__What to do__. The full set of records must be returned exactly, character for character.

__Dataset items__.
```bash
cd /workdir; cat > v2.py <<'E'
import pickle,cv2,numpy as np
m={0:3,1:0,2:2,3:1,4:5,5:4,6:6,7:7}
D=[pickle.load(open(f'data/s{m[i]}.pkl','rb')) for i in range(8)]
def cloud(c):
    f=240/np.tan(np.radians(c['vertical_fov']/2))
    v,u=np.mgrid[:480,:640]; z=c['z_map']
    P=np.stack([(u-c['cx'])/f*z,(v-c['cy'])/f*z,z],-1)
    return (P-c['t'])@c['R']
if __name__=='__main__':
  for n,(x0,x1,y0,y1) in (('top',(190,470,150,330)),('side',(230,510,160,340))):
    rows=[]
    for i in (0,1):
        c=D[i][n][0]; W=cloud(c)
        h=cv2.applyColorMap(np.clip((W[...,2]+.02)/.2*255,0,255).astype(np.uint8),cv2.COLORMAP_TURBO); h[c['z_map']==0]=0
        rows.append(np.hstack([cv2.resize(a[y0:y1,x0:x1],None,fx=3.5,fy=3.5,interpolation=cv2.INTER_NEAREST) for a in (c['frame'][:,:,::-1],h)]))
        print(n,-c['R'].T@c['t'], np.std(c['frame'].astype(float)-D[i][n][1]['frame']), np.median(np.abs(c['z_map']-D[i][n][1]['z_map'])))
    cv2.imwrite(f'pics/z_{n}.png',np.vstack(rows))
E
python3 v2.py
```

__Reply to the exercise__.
```bash
cd /workdir; cat > v2.py <<'E'
import pickle,cv2,numpy as np
m={0:3,1:0,2:2,3:1,4:5,5:4,6:6,7:7}
D=[pickle.load(open(f'data/s{m[i]}.pkl','rb')) for i in range(8)]
def cloud(c):
    f=240/np.tan(np.radians(c['vertical_fov']/2))
    v,u=np.mgrid[:480,:640]; z=c['z_map']
    P=np.stack([(u-c['cx'])/f*z,(v-c['cy'])/f*z,z],-1)
    return (P-c['t'])@c['R']
if __name__=='__main__':
  for n,(x0,x1,y0,y1) in (('top',(190,470,150,330)),('side',(230,510,160,340))):
    rows=[]
    for i in (0,1):
        c=D[i][n][0]; W=cloud(c)
        h=cv2.applyColorMap(np.clip((W[...,2]+.02)/.2*255,0,255).astype(np.uint8),cv2.COLORMAP_TURBO); h[c['z_map']==0]=0
        rows.append(np.hstack([cv2.resize(a[y0:y1,x0:x1],None,fx=3.5,fy=3.5,interpolation=cv2.INTER_NEAREST) for a in (c['frame'][:,:,::-1],h)]))
        print(n,-c['R'].T@c['t'], np.std(c['frame'].astype(float)-D[i][n][1]['frame']), np.median(np.abs(c['z_map']-D[i][n][1]['z_map'])))
    cv2.imwrite(f'pics/z_{n}.png',np.vstack(rows))
E
python3 v2.py
```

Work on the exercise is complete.